Less than a teaspoon of dirt contains DNA that could hold the history of an entire landscape
Study finds many surprises, like woolly mammoths survived 1000 years longer than previously thought
It once required paleontological remains like fossilized bones to tell that an ancient animal species lived on a landscape. Now it can be done with a fraction of a gram of frozen soil.
Scientists from McMaster University in Ontario collected permafrost soil samples from four sites in the Yukon. They then applied a new technique they'd developed that can isolate and identify DNA in soil that came from tiny traces of ancient plants and animals. These might have been microscopic fragments of decayed plant material, shed skin cells, hair or traces of feces.
"You could identify that woolly mammoths were in that locality where you are standing currently, and horses and potentially animals that weren't or haven't been discovered from the paleontological remains," said team lead Hendrik Poinar. Poinar is a professor of evolutionary genetics at McMaster.
Poinar and his colleagues discovered ancient genetic fingerprints of hundreds of animals and thousands of plants their groundbreaking new study. Their findings are already rewriting our understanding of which animals were present and the type of ecosystem they lived in during the last ice age and its aftermath.
Their findings suggest, for example, that woolly mammoths were still roaming our northern landscape 9,700 years ago, a thousand years later than previously thought.
Poinar says this new technique allows them to parse out a much clearer picture of the ancient past than ever before. For his field, he said, this was analogous to the way the microscope revolutionized biology — making the invisible visible.
"This is a different kind of microscope that allows a resolution at the genetic level," Poinar said in conversation with Quirks & Quarks host, Bob McDonald.
Identifying ancient DNA in soil teeming with life
The team sampled soil going back thousands of years by coring permafrost. They then were able to select layers of different ages and selectively pull out soil from different snapshots in history. The soil contained massive amounts of DNA — much of it from microbes. So they had to isolate the DNA they were particularly interested in.
To do that, Tyler Murchie, the PhD candidate who led the study, designed special "genetic fishing hooks" to specifically target DNA from ancient plants and animals.
It was overwhelming at first and nerve racking, but then also it was this really profound sense of like, 'Oh, I really did it. Like, this worked.'- Tyler Murchie, McMaster University
"We take elephant DNA, for example, and we make tiny little baits or tenterhooks of these fishing lines that will capture everything that is elephant-related," said Poinar. Since woolly mammoths are related to elephants, that's what stuck to their hooks.
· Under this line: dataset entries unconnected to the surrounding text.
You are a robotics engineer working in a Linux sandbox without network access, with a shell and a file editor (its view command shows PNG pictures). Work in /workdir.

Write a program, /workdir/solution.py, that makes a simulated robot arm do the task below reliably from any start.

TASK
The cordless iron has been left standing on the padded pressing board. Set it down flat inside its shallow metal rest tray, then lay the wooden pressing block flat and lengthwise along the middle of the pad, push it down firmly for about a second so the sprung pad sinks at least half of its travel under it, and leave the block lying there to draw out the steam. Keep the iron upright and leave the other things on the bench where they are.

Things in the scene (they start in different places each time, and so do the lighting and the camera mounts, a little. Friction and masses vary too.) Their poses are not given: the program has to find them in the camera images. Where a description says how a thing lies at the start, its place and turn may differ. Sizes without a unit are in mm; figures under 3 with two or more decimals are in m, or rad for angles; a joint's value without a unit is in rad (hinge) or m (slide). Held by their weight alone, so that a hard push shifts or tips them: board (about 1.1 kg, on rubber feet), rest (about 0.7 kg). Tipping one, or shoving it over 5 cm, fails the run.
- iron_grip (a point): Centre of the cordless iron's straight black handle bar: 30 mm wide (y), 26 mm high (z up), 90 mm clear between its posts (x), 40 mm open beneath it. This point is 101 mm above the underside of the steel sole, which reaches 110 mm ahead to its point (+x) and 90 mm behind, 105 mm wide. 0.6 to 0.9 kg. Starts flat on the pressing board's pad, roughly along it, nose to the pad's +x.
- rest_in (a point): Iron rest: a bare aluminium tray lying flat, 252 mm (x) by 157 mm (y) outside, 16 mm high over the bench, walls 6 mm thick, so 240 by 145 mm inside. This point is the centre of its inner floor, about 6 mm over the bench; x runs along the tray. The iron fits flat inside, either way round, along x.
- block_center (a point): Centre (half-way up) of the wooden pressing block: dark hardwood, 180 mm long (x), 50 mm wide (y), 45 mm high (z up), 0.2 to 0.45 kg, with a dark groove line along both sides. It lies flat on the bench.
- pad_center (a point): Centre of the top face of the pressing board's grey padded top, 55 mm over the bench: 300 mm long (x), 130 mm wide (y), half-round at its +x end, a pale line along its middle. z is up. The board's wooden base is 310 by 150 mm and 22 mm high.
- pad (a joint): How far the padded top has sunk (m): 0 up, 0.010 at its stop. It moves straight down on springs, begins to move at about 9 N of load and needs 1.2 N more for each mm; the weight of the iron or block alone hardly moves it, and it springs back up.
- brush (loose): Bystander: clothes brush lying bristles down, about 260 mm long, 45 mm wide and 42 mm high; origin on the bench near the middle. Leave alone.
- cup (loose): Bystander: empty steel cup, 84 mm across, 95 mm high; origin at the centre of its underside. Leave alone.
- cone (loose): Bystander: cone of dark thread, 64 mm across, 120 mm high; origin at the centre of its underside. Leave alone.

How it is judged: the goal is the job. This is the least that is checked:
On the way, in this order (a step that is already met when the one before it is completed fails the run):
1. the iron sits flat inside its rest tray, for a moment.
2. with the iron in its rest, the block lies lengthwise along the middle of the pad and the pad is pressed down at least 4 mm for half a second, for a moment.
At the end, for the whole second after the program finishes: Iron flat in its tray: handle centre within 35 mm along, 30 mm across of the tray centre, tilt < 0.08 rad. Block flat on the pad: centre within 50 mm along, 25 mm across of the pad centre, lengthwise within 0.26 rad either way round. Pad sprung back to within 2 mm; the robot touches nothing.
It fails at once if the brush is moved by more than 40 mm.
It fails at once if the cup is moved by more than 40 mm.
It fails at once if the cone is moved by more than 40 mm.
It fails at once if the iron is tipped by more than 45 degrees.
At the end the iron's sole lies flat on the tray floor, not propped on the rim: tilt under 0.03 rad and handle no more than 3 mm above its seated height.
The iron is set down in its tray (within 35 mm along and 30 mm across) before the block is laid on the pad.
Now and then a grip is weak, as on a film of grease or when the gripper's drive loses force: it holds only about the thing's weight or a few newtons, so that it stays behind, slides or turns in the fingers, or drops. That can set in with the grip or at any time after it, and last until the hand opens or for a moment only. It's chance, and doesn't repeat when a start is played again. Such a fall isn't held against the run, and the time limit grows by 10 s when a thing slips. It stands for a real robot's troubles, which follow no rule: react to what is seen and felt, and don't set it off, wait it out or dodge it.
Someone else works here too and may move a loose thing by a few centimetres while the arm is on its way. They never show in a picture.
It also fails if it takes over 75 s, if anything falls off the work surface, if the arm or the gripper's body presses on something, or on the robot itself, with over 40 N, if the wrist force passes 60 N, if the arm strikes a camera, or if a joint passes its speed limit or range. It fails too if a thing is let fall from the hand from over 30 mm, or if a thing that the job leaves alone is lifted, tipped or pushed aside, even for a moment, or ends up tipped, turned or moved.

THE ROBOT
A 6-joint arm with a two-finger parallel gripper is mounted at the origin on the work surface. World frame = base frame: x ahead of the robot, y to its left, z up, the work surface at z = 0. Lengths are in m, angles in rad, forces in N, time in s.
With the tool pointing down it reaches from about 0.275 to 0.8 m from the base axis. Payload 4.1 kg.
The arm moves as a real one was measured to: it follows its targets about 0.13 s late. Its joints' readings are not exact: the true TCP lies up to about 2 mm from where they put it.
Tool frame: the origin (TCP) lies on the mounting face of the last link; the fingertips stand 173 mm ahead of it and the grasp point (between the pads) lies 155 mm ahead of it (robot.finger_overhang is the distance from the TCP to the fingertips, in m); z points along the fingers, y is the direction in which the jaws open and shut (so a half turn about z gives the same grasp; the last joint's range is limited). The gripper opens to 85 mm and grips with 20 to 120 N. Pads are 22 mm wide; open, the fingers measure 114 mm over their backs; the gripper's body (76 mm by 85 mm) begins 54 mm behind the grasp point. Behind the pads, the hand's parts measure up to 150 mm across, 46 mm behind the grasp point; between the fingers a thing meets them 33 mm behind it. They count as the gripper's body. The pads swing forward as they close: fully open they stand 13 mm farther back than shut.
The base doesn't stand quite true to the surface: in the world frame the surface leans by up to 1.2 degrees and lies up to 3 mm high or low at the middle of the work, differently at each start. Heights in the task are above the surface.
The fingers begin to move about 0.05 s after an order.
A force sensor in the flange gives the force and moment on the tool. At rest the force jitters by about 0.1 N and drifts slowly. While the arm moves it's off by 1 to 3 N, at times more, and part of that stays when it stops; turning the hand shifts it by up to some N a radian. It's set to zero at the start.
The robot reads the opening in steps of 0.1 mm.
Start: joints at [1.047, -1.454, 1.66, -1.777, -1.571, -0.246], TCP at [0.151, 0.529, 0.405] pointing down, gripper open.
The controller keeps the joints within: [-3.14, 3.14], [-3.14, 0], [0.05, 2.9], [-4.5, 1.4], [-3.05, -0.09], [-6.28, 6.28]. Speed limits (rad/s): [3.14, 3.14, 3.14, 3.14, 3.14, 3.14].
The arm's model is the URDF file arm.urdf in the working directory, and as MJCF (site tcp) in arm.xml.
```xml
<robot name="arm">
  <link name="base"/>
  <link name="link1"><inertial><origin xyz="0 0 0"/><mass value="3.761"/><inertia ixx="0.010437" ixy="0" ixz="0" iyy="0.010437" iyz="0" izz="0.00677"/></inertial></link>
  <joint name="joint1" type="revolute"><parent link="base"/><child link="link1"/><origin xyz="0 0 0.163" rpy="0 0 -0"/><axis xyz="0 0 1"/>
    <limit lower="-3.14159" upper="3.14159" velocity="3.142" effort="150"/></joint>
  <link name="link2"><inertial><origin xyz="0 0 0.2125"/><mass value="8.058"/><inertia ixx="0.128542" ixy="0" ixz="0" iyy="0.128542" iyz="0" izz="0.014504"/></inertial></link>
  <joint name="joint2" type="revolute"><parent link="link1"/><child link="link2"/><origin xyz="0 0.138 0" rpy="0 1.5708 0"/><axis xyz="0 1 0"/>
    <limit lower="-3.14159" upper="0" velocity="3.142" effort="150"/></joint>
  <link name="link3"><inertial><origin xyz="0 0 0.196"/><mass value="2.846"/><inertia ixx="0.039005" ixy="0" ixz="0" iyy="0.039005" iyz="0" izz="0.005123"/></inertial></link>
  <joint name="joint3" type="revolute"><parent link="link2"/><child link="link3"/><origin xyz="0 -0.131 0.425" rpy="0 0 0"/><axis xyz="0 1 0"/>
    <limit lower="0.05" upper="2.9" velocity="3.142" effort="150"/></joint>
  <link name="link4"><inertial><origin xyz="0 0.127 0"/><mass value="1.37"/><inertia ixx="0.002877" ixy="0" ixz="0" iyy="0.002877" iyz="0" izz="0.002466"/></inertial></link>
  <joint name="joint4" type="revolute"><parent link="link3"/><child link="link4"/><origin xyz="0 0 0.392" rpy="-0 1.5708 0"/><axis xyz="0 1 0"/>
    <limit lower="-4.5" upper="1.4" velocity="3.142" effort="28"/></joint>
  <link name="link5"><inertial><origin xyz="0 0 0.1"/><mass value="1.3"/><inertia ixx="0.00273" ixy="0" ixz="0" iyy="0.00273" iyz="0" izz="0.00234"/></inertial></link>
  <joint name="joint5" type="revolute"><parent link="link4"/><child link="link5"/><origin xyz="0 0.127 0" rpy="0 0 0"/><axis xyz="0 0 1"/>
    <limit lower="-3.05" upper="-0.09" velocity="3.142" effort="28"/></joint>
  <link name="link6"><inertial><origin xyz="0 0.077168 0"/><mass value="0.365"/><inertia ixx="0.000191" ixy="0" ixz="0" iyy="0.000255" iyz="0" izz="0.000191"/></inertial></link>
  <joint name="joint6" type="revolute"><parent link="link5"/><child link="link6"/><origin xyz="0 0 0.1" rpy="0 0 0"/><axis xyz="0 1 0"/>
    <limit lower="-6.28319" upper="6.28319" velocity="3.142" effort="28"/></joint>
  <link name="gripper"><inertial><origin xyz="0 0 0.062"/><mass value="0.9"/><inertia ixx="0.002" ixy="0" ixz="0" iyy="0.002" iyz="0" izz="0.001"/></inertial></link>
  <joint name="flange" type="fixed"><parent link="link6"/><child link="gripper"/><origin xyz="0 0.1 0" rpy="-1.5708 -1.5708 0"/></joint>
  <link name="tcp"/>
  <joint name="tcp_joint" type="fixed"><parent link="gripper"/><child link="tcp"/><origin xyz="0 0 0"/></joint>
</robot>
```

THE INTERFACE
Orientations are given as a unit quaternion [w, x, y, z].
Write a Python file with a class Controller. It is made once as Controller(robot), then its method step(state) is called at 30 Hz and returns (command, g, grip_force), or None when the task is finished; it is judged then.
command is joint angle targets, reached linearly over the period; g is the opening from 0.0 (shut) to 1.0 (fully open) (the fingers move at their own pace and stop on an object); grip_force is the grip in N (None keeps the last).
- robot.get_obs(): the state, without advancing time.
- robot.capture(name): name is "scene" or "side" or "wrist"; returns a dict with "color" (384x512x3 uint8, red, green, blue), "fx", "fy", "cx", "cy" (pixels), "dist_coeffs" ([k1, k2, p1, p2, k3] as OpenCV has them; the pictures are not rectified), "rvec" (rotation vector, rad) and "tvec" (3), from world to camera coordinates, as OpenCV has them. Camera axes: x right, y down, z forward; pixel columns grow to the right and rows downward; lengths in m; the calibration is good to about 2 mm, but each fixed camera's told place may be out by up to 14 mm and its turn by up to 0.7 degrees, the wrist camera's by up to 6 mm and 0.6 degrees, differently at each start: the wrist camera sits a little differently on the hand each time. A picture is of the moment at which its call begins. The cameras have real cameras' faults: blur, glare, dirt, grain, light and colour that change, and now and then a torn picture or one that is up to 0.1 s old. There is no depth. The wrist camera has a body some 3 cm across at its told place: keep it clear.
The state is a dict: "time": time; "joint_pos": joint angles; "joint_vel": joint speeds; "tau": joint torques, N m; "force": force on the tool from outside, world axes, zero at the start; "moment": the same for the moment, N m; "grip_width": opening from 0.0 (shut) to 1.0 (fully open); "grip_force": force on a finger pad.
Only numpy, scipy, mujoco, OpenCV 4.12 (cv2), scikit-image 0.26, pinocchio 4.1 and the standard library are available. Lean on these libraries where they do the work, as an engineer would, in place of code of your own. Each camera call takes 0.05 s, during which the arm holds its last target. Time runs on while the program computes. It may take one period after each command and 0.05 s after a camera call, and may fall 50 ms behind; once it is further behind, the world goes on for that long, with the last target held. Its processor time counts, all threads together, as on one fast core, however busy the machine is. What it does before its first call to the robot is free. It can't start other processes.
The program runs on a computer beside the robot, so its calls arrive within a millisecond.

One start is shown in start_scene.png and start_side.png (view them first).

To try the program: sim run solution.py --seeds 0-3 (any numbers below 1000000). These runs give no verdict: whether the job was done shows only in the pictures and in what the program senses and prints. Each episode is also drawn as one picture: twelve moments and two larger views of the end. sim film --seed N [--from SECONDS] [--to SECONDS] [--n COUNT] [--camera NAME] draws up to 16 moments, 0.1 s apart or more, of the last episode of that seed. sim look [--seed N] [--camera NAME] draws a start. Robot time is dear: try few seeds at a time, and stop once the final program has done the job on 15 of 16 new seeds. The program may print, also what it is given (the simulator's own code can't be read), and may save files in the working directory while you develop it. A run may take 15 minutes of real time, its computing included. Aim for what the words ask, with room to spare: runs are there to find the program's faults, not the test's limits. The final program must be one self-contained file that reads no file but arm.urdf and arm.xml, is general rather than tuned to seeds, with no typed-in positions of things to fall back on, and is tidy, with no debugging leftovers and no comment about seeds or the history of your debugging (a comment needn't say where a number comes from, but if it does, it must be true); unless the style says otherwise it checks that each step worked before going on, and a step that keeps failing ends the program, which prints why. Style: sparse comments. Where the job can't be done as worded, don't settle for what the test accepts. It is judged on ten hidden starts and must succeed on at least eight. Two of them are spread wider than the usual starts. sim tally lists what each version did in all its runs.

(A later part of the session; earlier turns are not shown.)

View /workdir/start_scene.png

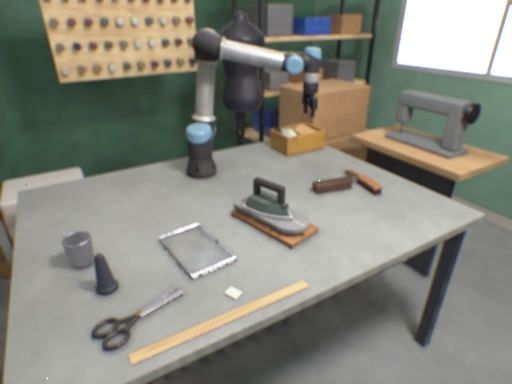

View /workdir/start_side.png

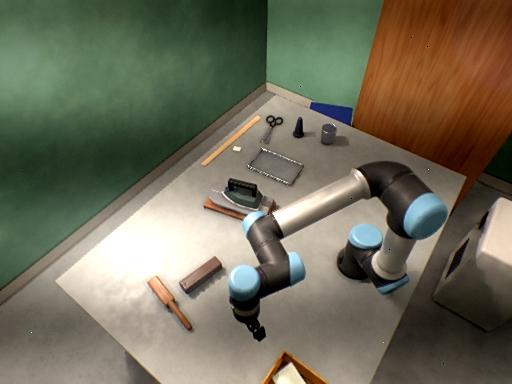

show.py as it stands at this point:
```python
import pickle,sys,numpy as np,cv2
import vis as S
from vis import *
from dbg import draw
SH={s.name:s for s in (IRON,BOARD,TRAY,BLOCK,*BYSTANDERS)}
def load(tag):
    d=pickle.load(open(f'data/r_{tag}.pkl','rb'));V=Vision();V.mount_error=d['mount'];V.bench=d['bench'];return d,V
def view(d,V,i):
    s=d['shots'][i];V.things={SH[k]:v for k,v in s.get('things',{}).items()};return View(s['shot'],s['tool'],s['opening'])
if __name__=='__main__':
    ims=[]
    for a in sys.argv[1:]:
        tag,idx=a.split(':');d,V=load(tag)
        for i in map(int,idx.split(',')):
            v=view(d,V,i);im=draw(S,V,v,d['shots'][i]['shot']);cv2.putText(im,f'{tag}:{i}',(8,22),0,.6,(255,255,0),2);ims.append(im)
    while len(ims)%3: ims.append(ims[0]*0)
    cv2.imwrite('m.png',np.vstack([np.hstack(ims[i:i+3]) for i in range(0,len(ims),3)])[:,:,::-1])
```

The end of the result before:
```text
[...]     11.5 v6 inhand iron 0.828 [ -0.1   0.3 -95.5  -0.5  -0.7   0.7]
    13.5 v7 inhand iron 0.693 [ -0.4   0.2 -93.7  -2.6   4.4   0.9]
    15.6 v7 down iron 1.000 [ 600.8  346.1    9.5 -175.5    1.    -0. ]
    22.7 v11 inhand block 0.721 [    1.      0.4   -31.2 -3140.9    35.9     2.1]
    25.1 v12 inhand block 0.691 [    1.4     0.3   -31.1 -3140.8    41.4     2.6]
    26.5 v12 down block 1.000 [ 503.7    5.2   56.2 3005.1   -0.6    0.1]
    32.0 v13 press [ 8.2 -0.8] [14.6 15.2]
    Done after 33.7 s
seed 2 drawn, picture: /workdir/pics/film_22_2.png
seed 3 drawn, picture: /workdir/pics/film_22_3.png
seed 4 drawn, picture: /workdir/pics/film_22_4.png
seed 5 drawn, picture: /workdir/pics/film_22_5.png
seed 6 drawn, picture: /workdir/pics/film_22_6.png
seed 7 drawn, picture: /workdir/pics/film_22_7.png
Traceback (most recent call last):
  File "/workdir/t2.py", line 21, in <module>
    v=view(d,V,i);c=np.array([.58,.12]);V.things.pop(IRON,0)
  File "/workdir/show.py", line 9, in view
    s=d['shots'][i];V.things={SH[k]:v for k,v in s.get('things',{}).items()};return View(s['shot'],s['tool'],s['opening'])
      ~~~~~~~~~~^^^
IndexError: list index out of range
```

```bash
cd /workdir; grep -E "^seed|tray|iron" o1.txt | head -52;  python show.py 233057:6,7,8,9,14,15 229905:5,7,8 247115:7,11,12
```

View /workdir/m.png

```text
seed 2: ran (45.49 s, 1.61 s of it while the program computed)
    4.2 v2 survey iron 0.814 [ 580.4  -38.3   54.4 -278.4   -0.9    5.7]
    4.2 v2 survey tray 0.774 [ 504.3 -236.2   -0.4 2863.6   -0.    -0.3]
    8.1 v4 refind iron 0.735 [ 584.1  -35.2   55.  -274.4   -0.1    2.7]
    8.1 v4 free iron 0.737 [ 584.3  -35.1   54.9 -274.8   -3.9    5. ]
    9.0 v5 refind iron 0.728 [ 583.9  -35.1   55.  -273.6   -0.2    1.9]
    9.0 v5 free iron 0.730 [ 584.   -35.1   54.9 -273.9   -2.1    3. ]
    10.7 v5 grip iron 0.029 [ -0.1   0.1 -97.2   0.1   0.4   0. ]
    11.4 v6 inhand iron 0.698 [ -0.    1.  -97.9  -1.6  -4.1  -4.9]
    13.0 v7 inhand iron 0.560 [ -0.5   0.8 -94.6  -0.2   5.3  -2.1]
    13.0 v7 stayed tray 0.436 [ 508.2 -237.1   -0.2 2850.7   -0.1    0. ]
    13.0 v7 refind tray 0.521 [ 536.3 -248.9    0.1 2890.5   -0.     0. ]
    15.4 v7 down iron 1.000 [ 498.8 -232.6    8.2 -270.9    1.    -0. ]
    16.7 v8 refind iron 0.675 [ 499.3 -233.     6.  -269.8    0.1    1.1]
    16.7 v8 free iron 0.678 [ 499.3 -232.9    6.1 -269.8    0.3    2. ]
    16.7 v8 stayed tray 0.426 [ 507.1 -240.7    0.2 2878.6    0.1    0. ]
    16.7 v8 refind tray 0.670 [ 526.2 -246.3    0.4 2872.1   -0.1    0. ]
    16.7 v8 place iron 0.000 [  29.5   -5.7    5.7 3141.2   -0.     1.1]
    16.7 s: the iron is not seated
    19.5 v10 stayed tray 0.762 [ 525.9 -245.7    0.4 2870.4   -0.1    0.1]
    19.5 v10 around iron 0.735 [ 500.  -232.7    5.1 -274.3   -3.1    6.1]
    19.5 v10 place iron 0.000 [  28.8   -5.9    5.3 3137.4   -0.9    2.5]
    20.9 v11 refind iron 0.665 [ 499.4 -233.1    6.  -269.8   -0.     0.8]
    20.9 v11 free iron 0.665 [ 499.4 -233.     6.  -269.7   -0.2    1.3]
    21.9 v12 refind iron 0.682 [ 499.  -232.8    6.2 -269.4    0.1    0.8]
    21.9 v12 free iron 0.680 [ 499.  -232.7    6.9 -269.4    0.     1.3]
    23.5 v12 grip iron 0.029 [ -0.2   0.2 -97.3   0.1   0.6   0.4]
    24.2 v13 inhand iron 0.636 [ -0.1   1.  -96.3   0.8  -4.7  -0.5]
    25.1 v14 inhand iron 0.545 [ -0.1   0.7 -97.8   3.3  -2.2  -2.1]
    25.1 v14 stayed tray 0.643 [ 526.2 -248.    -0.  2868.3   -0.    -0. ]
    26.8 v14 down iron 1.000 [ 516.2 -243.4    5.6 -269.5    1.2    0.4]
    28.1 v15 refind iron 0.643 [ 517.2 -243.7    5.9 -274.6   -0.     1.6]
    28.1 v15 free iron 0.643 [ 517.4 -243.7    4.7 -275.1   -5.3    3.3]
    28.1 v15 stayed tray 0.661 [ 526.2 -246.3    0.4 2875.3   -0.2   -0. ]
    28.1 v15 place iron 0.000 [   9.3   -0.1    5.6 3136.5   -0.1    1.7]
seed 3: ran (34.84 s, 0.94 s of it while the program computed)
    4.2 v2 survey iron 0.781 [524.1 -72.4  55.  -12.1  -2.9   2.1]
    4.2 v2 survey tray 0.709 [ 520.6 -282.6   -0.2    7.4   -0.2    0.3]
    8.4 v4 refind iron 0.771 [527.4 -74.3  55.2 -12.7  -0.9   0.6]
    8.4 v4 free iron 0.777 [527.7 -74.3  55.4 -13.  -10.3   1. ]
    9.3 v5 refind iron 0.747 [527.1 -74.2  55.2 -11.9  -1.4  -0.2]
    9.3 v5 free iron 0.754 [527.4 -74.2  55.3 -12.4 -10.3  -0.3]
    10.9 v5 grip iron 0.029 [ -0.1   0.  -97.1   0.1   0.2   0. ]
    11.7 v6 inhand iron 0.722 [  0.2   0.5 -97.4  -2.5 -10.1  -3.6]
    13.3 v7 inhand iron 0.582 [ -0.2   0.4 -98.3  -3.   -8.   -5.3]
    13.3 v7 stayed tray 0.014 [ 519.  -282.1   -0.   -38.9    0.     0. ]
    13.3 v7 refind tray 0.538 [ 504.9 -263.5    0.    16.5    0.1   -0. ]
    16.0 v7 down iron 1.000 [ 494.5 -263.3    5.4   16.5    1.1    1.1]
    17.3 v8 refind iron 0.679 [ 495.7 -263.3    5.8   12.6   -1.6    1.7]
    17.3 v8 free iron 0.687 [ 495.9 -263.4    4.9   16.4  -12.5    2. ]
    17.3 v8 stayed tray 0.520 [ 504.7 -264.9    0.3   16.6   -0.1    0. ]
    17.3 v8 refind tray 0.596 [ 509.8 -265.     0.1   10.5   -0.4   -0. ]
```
"That's the way [Murchie] managed to get rid of the 98 per cent of the bacteria and only pull up the less than two per cent, basically, that represented plants and animals."
Poinar says this becomes a bit tricker with ancient species of pine or spruce that still exist in the nearby environment, but luckily, ancient DNA degrades in a predictable way, allowing them to tell ancient DNA from modern.
"Imagine you have a sandwich with two loaves of bread, and the two loaves of bread represent your double-stranded DNA molecule. And what happens in the ancient DNA is the edges, so the crusts of that bread sort of peel away from each other over time," said Poinar.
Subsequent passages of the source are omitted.